Meski demikian, Wakil Menteri Ketenagakerjaan, Afriansyah Noor mengatakan untuk Program Magang Nasional Batch I yang berlaku sampai Mei 2026, gajinya masih ditanggung oleh APBN sepenuhnya. Ia menjelaskan sistem pembagian pembayaran upah dengan perusahaan ini masih dalam tahap pembahasan, begitu juga dengan besaran pembagiannya.
“Pemagangan Nasional sudah terlaksana sampai dengan bulan Mei sekarang, dan masih (menggunakan APBN gajinya). Mungkin ada formulasi yang sistemnya berbagi, bisa 70% : 30%, ya kan? Jadi kita belum ada (keputusan),” ujarnya, Jumat (08/05/2026).

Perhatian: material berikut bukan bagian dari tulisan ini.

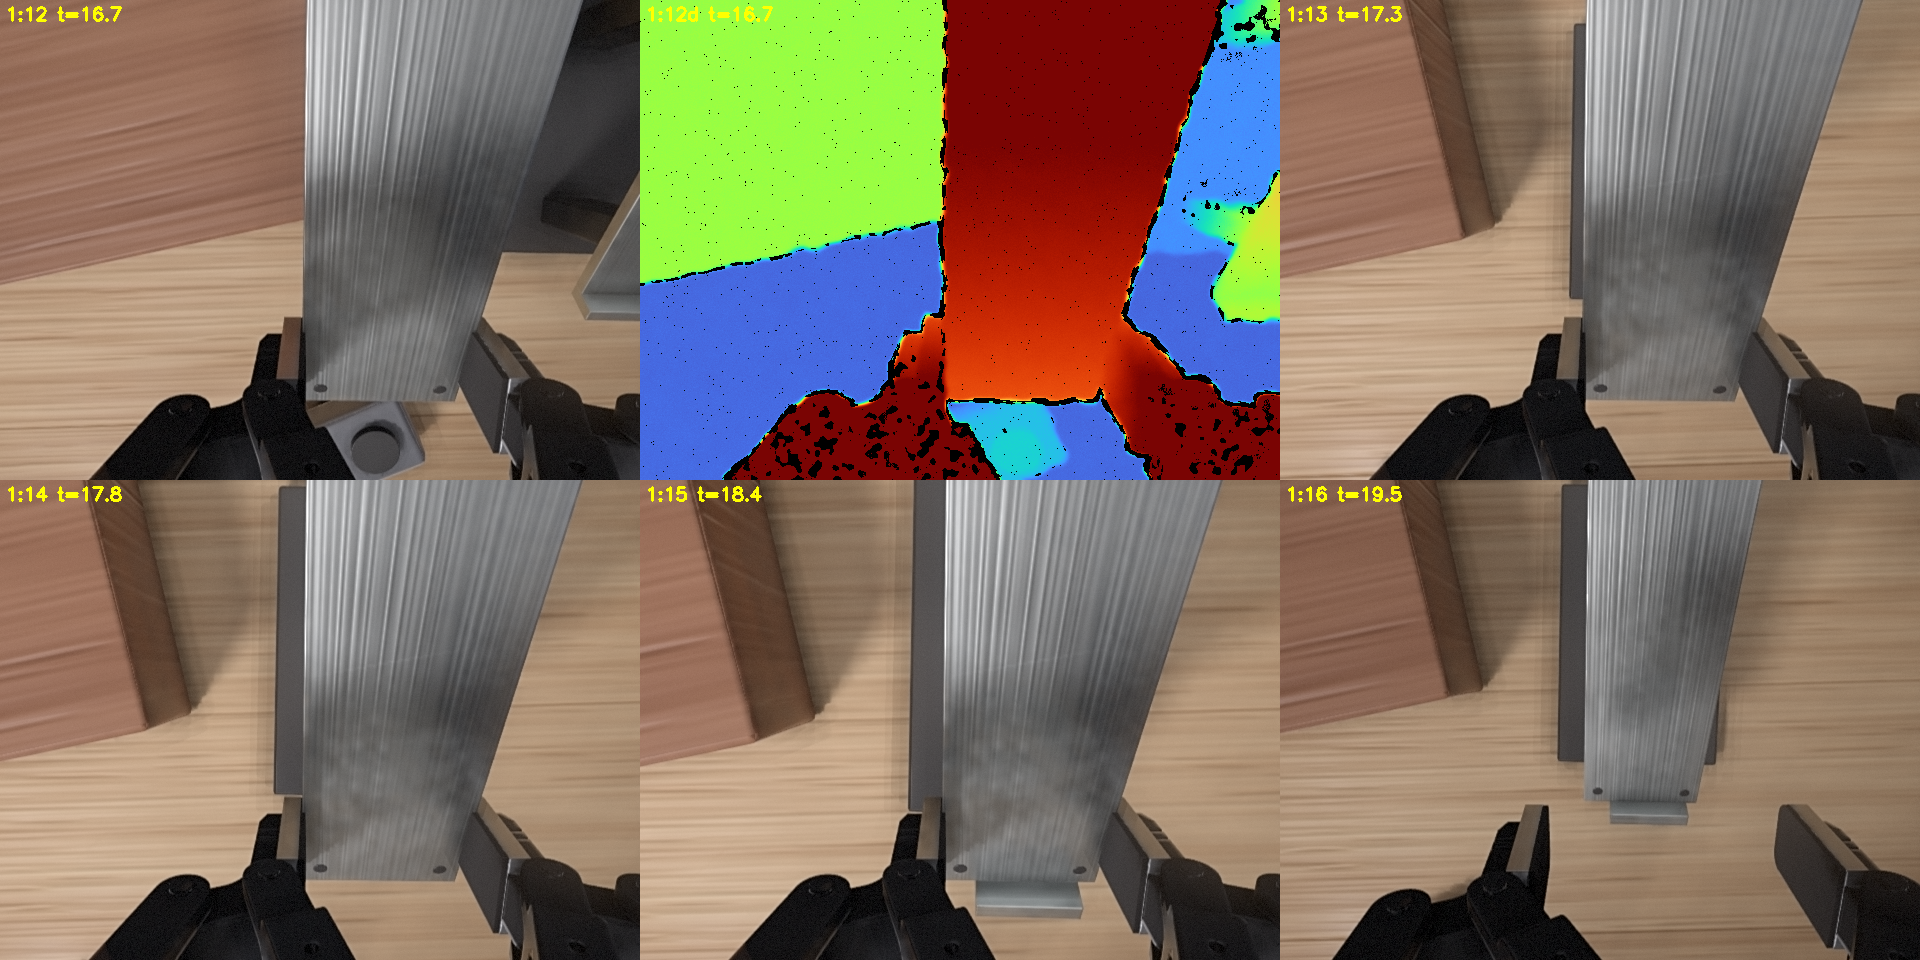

Afriansyah yakin perusahaan masih akan tetap mau mengikuti Program Magang Nasional ini meski skema pengupahannya diubah. Menurutnya, perusahaan masih tetap terbantu karena pemerintah masih menjadi sumber utama pemberi gaji.
“Iya (untuk semester II diubah), pasti mau (perusahaan), masih terbantu lah mereka,” pungkasnya.